As medidas sociais implementadas por Nunes da Rosa visaram a melhoria das condições de vida das populações carentes em todos os sentidos. O bem da pátria, apesar do pendor monárquico de Nunes da Rosa, está acima das afeições monárquicas ou das antipatias republicanas, como podemos notar de a Nota da Semana, de 30 de Julho de 1924: “enganam- se os que nos taxam de extremismo monárquico. O que queremos é que a pátria se salve, seja lá pela mão de quem for”.
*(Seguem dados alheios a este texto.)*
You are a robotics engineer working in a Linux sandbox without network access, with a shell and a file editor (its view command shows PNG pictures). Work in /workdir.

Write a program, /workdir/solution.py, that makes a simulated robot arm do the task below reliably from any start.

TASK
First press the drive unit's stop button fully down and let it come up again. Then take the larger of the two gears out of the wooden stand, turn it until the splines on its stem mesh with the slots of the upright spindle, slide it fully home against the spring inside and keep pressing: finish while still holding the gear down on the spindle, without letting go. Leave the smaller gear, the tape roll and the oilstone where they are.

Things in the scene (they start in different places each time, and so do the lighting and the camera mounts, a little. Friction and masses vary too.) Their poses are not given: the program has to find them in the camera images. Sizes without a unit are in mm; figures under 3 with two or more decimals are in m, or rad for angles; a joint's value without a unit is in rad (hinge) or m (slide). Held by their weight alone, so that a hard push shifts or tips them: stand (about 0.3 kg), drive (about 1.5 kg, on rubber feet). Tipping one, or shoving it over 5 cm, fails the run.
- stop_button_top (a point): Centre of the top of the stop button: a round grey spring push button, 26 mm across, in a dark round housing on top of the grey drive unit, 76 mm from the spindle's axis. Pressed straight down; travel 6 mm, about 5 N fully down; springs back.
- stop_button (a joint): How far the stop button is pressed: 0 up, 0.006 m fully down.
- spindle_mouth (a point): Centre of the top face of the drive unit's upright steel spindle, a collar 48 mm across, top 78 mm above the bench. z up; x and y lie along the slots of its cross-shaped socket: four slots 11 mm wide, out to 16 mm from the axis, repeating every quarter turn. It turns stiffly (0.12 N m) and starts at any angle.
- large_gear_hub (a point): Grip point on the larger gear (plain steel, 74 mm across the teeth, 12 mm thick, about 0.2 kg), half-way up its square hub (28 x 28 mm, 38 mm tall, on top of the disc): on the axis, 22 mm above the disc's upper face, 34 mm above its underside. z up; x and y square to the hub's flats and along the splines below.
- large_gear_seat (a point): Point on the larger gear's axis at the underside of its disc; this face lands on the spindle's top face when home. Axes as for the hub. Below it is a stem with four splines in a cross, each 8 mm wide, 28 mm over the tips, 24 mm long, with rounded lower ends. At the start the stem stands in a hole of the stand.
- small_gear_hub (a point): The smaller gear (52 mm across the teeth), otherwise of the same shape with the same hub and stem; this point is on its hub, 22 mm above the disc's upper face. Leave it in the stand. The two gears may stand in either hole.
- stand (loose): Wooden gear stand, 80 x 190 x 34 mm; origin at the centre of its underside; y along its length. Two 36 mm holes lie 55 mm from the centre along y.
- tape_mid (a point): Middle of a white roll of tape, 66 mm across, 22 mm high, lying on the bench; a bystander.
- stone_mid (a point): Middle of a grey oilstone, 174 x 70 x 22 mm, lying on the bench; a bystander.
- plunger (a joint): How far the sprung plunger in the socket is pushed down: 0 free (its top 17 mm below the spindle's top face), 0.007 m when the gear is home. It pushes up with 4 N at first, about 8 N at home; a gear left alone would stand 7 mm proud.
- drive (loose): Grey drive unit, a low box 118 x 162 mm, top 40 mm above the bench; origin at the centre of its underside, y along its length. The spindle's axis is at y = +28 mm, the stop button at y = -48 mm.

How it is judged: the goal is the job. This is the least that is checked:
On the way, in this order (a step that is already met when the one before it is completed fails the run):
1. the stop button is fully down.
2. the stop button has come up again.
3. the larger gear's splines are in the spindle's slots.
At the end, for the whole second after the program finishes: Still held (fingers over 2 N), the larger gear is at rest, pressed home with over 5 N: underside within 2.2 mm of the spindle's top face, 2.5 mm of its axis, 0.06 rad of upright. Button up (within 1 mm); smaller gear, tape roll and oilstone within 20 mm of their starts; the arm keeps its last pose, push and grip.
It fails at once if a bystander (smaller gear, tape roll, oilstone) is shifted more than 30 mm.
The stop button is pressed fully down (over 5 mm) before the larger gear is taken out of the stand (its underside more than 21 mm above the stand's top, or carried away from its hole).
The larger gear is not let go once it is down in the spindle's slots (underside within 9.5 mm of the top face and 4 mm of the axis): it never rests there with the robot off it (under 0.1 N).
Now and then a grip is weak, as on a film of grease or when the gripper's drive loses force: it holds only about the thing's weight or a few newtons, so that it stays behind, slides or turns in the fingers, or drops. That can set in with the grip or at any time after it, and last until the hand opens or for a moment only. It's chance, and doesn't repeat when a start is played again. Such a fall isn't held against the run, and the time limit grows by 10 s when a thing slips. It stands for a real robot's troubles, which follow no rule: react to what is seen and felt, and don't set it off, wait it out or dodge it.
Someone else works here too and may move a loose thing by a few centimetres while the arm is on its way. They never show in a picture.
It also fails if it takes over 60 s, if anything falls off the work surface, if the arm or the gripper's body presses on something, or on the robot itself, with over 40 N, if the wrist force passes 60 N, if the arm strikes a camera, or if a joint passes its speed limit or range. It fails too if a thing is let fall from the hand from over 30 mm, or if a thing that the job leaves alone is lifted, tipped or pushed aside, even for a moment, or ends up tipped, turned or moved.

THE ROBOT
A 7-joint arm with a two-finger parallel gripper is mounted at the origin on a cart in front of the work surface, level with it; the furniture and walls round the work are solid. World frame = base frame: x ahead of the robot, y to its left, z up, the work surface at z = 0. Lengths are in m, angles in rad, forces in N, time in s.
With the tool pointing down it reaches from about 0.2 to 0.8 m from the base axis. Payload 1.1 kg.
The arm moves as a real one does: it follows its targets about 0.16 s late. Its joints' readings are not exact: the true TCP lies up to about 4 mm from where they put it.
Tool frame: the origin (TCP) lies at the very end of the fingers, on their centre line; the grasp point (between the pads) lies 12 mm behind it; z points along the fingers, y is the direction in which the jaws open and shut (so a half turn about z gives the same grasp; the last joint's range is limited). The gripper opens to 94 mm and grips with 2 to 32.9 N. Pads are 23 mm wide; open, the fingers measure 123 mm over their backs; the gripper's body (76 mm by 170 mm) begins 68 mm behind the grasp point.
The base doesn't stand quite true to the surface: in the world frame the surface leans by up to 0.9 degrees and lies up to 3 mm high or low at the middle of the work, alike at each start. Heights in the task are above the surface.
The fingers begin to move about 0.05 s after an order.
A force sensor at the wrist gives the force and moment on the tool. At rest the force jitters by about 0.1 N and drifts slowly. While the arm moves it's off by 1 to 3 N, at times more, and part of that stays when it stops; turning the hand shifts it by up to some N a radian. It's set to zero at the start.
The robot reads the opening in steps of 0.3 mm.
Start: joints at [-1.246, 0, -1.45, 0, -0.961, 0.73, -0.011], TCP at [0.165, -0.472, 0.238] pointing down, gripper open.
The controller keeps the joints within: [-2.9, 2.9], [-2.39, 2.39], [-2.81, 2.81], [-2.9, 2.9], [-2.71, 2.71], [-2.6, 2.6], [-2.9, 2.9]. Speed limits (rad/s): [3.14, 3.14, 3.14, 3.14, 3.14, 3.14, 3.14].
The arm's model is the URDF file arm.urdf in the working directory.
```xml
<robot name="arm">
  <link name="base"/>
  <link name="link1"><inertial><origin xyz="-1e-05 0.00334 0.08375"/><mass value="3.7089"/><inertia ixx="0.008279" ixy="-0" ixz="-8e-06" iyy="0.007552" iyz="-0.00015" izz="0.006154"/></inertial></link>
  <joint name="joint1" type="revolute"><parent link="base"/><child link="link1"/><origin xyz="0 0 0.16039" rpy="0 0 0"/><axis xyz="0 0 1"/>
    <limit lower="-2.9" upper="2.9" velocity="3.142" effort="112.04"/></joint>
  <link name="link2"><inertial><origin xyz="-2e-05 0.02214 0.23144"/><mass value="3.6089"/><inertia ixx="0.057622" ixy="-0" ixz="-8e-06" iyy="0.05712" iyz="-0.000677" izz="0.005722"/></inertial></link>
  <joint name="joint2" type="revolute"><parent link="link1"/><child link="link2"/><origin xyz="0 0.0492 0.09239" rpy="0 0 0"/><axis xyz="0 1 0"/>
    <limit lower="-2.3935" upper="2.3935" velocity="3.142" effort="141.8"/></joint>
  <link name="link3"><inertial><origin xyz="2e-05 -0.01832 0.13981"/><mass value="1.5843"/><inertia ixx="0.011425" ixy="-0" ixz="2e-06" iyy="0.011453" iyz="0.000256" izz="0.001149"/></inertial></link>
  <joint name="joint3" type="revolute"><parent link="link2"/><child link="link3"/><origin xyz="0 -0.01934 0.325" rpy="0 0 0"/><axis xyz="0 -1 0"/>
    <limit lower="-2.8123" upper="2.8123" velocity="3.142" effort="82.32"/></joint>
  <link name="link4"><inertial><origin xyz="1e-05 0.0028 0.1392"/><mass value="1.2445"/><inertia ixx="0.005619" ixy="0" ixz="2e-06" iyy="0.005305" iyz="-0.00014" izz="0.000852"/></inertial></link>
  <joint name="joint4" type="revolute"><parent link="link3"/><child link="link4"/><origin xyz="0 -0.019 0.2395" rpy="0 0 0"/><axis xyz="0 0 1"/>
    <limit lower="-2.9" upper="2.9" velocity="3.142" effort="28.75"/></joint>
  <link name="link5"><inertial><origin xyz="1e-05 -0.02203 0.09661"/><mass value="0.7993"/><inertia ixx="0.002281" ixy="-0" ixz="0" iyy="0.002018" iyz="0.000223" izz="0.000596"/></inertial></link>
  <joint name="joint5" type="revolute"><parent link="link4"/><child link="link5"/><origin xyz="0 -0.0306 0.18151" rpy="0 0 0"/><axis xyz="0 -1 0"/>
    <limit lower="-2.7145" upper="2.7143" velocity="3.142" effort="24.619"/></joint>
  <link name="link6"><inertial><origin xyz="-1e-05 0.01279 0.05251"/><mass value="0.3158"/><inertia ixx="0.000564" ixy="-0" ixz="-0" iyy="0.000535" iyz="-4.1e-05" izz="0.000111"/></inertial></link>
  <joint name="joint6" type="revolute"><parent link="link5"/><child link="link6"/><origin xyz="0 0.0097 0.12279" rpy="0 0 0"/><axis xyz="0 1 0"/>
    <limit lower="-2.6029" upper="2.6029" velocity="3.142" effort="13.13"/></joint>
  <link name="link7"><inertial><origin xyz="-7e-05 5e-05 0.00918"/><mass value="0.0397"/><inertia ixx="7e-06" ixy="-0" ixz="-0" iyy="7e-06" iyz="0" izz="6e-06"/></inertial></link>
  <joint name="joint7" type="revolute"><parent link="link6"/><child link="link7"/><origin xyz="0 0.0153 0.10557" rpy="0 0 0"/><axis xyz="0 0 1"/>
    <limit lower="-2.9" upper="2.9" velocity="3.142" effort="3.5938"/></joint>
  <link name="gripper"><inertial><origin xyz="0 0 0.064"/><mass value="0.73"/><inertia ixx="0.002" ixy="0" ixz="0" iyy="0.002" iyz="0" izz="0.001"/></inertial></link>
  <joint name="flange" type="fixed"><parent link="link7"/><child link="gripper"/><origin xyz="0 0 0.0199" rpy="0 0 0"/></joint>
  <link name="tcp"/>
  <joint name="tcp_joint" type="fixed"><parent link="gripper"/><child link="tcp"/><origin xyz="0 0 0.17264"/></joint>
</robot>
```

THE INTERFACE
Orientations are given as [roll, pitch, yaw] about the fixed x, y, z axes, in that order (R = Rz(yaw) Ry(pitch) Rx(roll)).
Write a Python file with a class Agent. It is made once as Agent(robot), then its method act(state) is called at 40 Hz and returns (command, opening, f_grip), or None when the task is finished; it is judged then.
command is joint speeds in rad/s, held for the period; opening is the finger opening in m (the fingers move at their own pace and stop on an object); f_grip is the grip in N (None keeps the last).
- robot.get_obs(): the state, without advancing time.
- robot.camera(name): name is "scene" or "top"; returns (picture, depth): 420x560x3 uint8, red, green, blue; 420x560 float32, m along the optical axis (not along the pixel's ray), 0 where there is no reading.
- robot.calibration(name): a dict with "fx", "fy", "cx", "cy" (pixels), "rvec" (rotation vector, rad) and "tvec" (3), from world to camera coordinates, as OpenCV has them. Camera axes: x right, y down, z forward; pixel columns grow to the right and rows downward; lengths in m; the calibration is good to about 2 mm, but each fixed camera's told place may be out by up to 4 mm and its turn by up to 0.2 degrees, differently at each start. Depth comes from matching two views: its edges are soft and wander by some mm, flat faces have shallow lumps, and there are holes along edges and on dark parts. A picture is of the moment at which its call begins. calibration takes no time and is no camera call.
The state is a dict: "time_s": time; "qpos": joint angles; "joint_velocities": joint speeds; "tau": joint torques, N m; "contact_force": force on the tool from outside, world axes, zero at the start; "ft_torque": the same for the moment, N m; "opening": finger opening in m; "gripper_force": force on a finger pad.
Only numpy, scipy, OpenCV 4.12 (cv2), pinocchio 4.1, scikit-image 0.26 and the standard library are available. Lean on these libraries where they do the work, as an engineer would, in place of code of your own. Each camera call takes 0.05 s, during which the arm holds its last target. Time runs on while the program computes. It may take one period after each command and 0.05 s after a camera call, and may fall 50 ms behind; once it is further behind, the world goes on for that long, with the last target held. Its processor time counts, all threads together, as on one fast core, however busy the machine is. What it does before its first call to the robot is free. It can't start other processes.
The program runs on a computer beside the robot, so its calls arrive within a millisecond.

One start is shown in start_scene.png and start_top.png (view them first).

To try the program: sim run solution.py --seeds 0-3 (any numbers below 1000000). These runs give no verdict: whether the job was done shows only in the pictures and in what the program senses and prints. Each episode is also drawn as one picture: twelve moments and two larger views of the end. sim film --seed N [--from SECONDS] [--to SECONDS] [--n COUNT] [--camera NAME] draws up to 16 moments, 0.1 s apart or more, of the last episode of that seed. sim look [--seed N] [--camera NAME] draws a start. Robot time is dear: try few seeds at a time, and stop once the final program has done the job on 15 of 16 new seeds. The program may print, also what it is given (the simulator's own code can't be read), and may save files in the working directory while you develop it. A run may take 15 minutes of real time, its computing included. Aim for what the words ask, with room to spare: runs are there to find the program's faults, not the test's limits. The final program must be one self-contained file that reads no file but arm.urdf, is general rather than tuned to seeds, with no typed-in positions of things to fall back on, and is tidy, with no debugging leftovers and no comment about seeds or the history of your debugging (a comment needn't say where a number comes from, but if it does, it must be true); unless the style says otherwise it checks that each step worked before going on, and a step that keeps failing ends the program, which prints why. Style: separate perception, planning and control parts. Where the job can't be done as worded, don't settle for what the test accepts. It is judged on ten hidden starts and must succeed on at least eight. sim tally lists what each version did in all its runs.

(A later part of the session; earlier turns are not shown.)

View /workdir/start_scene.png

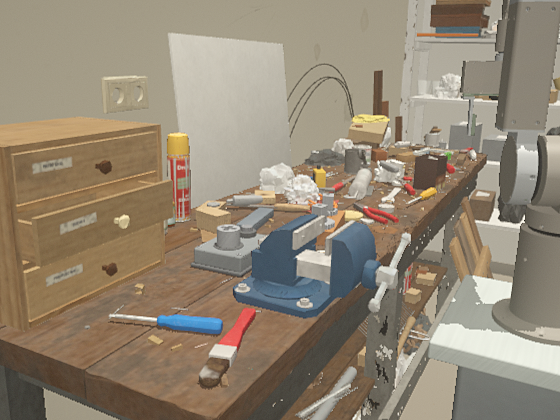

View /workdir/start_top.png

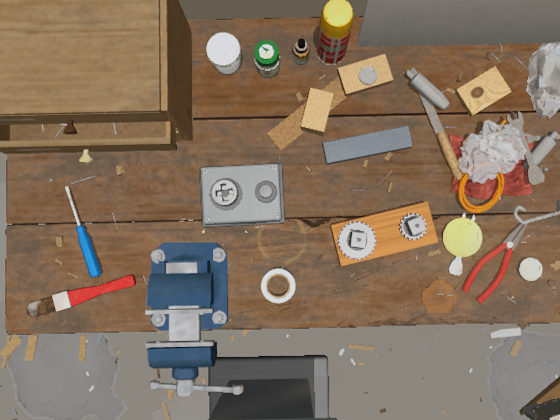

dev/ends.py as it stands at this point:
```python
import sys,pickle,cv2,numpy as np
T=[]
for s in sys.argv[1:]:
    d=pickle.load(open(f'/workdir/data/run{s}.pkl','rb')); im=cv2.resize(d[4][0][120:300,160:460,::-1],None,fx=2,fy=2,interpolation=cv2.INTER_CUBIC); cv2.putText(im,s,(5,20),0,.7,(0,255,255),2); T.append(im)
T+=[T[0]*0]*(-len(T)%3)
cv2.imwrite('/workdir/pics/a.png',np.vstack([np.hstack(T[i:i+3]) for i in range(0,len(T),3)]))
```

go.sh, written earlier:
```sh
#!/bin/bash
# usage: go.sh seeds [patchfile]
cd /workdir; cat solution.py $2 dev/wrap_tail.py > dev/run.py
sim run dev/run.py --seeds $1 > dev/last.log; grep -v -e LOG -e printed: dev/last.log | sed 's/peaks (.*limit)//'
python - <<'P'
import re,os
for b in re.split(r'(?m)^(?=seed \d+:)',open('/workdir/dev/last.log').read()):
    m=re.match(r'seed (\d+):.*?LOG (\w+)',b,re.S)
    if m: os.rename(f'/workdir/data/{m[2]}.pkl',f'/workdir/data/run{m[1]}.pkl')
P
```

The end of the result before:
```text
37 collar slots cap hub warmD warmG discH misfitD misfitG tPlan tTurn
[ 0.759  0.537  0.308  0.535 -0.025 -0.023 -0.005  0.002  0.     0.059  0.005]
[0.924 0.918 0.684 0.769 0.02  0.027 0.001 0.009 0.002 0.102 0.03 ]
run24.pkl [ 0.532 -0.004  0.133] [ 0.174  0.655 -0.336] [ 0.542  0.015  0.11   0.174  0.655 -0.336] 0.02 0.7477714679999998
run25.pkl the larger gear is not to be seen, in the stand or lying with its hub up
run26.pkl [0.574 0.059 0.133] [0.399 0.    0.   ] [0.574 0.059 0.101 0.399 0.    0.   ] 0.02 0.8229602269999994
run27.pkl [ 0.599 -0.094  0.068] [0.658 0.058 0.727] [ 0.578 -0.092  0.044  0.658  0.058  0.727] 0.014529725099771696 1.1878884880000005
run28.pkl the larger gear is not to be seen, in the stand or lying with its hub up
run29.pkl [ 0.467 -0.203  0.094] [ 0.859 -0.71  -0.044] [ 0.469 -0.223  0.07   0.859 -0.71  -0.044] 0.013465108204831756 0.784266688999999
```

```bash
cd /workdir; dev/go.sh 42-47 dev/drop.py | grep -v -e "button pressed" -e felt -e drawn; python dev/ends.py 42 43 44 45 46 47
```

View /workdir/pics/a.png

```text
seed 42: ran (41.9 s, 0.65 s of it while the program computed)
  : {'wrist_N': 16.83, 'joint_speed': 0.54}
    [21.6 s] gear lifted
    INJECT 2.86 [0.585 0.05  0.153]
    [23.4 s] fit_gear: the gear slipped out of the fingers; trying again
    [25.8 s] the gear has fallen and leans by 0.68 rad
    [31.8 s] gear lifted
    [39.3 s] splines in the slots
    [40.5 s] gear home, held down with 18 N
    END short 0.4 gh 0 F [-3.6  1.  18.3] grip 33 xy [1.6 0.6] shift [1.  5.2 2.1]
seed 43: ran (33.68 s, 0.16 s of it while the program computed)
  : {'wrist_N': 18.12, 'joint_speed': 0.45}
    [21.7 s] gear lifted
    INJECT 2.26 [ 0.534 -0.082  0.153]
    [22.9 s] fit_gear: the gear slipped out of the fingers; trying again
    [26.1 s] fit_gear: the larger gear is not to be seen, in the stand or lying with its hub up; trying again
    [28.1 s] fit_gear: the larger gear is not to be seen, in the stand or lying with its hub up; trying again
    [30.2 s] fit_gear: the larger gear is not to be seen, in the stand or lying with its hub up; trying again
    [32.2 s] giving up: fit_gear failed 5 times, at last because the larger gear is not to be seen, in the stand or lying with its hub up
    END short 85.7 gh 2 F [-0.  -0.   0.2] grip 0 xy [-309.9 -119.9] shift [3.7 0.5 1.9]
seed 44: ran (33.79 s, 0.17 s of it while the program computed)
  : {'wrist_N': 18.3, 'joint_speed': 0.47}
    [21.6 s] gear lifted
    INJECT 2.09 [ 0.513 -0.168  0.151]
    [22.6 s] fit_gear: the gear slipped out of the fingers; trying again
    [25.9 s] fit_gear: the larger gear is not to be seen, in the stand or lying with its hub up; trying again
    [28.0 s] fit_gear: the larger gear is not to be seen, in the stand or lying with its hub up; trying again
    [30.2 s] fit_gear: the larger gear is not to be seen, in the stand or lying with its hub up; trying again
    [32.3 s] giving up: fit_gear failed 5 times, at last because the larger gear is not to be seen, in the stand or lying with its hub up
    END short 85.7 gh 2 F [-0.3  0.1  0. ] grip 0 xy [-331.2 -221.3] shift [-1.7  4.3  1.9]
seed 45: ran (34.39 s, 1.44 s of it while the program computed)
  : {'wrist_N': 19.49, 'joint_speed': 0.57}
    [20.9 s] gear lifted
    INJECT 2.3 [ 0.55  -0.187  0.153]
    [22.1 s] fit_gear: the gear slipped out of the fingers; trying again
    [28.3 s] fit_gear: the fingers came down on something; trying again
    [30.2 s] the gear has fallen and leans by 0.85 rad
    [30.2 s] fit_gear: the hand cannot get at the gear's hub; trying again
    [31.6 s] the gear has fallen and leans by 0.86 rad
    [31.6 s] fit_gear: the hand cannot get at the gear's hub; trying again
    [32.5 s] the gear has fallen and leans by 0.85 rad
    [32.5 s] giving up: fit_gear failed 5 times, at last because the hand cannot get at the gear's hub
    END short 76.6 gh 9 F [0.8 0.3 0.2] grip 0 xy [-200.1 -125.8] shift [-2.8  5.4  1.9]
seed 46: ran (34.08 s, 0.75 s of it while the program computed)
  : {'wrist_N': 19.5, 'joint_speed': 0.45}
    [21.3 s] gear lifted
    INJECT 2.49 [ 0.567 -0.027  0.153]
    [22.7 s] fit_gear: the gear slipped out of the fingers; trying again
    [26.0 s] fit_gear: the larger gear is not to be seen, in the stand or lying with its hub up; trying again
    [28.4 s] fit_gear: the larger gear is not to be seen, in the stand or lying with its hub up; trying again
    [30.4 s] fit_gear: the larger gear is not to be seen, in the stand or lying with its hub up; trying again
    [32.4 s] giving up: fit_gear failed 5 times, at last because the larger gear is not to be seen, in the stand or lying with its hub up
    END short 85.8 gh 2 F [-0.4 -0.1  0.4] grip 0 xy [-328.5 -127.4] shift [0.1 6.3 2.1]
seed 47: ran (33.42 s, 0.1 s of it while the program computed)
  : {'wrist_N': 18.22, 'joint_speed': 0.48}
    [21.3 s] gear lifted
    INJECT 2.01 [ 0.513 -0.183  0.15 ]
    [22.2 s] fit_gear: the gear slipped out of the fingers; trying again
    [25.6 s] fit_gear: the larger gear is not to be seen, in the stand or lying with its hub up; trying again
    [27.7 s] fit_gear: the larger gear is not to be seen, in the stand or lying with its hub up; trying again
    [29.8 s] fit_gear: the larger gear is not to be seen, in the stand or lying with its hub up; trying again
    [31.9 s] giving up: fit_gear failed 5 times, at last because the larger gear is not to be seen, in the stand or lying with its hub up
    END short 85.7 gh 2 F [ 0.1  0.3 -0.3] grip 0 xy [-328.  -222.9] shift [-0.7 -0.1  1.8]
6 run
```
Além do seu conservadorismo monárquico, é de realçar a sua ação pedagógica junto das populações insulares, utilizando o jornal como o veículo de divulgação e, nesse particular, não se ficou pela ilha do Pico, mas manteve uma regular colaboração (contam-se noventa e duas crónicas, intituladas de Cartas da nossa Terra, onde se abordava, sobretudo, a necessidade e frequência da escola e se orientava a juventude para o desenvolvimento da agricultura das ilhas) com o jornal São Jorge, publicado na vila de Velas, na mesma época de A Ordem, sendo também um assíduo colaborador de O Telégrapho da Horta. A significativa colaboração na imprensa confessional e não confessional transformou-o em homem do triângulo, ou seja, das ilhas do grupo central: Faial, Pico e São Jorge (Tomás, 2010: 80).